They’re actually putting handcuffs on me. This is new.

“Please step out of the apartment, ma’am.” It’s Officer Ma’am who says this, and Officer McFeely guides me out into the hallway and then keeps me facing the wall.

“Do you have ID?” McFeely asks.

“Yes,” I say. “In my bag, in there on the floor.”

Officer Ma’am goes to collect my bag and get my ID while McFeely stays with me. Once Ma’am has my wallet, he takes off in the elevator.

“Where is he going with my ID?” I ask.

McFeely ignores me.

“I was just painting my friend’s apartment. Is house-painting a crime?”

“No, but breaking and entering is,” he says.

“Berry!”
shouts Natalie, when she exits the elevator with Officer Ma’am. “Yes, I know her.”

“Thank you,” I say.

“What the hell, Berry? Why didn’t you tell me you were heading over?”

Natalie is not amused. “I came home and heard noises in my apartment. I thought I was being robbed! Or about to be raped.”

“Neither,” I say. “See? Lucky you!”

“What were you doing?” she asks.

“I was painting,” I say. “And I finished. And
you’re welcome
. You have all white walls again now, and your place will not look crazy when the interviewers come tomorrow.”

Natalie shakes her head and crosses her arms in front of her chest. “No, I’m looking at the only crazy around here,” she says.

“Ladies, we’re going to need to run checks on you both, so if you could accompany us back downstairs,” McFeely says.

“Checks for what?” Natalie says.

“Warrants … missing persons … wanted persons,” he says. “We’re required by law.”

“So help me God, Berry, if I have some parking ticket warrant and I get arrested now because of you I will kill you.”

“I’ll have to make sure they put us in different cells, then.”

The two officers guide us downstairs and put us where they can maintain a visual while they sit in the car and run us through their system.

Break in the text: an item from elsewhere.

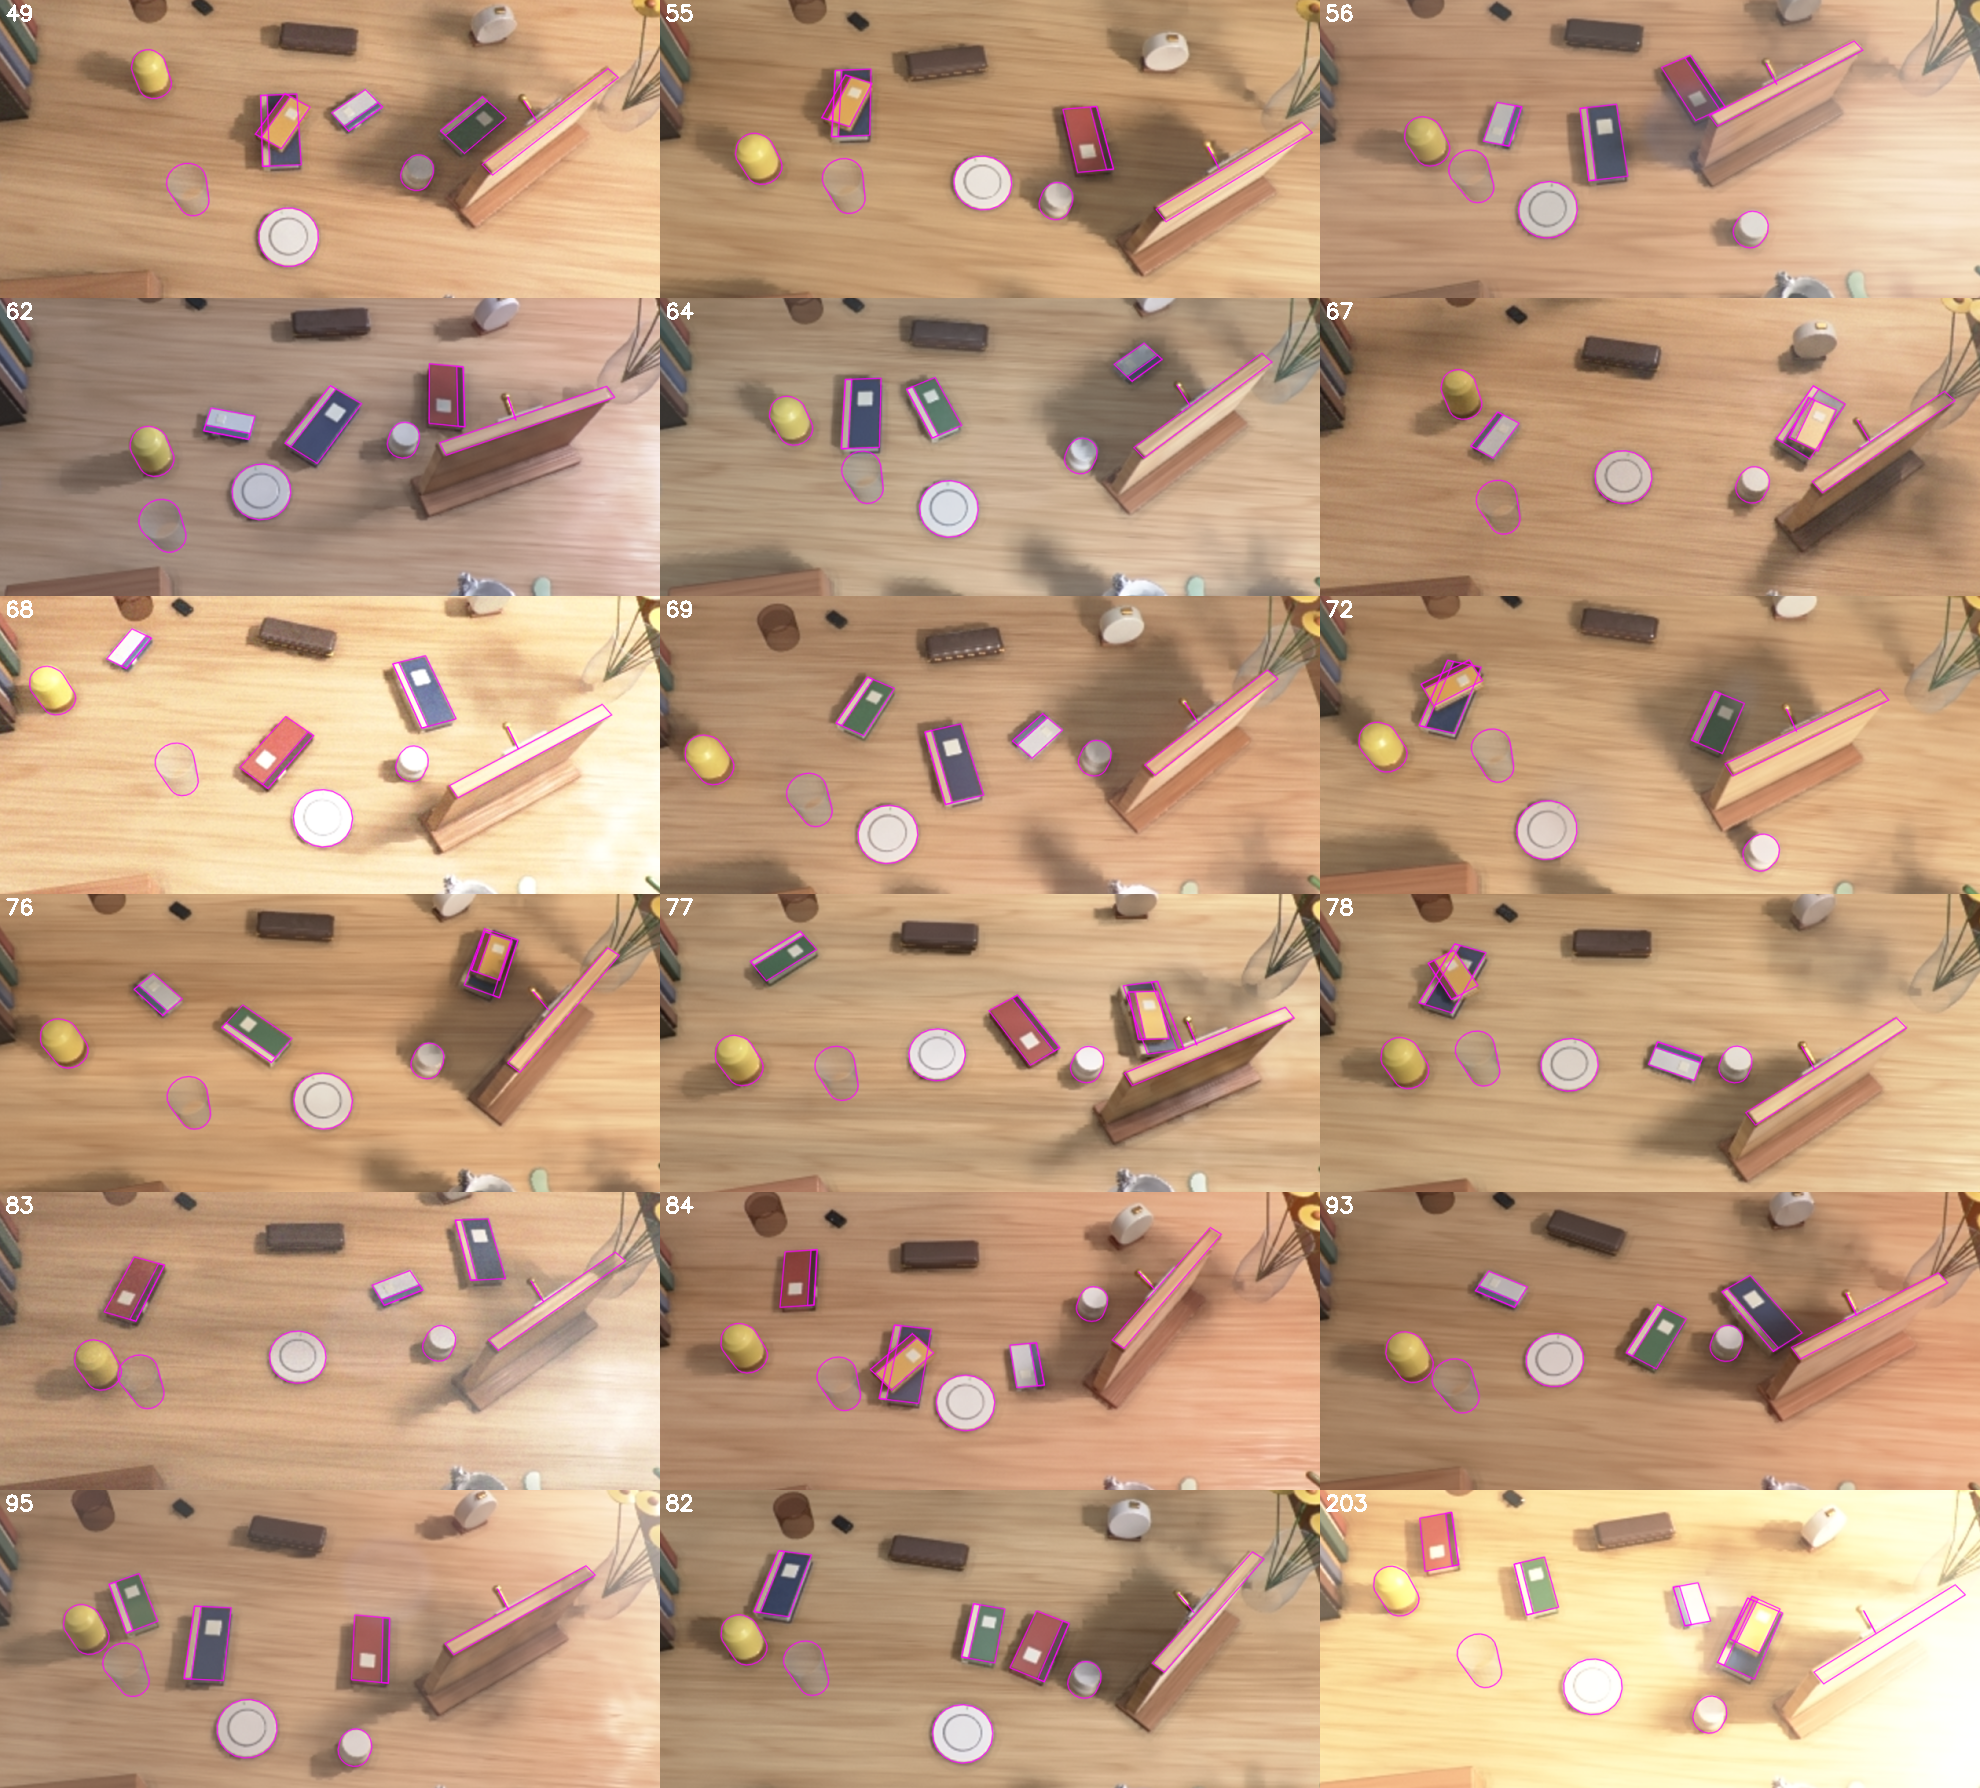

The handcuffs are still on me, and they’re uncomfortable, to say the least. I have no idea how people willingly use these things during sex, but please continue to count me out.

Despite the fact that I feel a little bit like we’re in an episode of
I Love Lucy
, Natalie is fuming.

“I’m sorry,” I say, quietly. “I really was just trying to help you. I guess I had some extra energy after my disastrous weekend and I tried to channel it into preventing you from tempting the Bad Luck Gods, since they’ve been causing such havoc with me lately. At least where men are involved.”

She doesn’t say anything.

“I’m sorry,” I say again. “It was stupid.”

“It’s okay,” she finally says. “I know you meant well.”

“I did. And now the place is ready for your close-up. I even tidied up for you.”

“You didn’t have to do that,” she says. “The tidying. We know you didn’t have to do the painting.”

“I just wanted you to have a good interview.”

“Thank you,” she says. “You are a lunatic. But I know you meant well.”

“Okay, ladies,” Officer Ma’am says. “You’re both clear.” McFeely uncuffs me and walks back to the car.

“Sorry for the confusion,” I say. Neither cop responds. “And feel free to never call me ma’am again,” I add under my breath.

I imagine I hear McFeely say “whack jobs” under his breath, but I know that’s impossible because he’s here to serve and protect, not denigrate.

Natalie and I walk back upstairs so I can get my bag, and I apologize about seventeen more times. Finally, when I’m sure she’s not angry, I leave. But I call her on the way home just to make sure.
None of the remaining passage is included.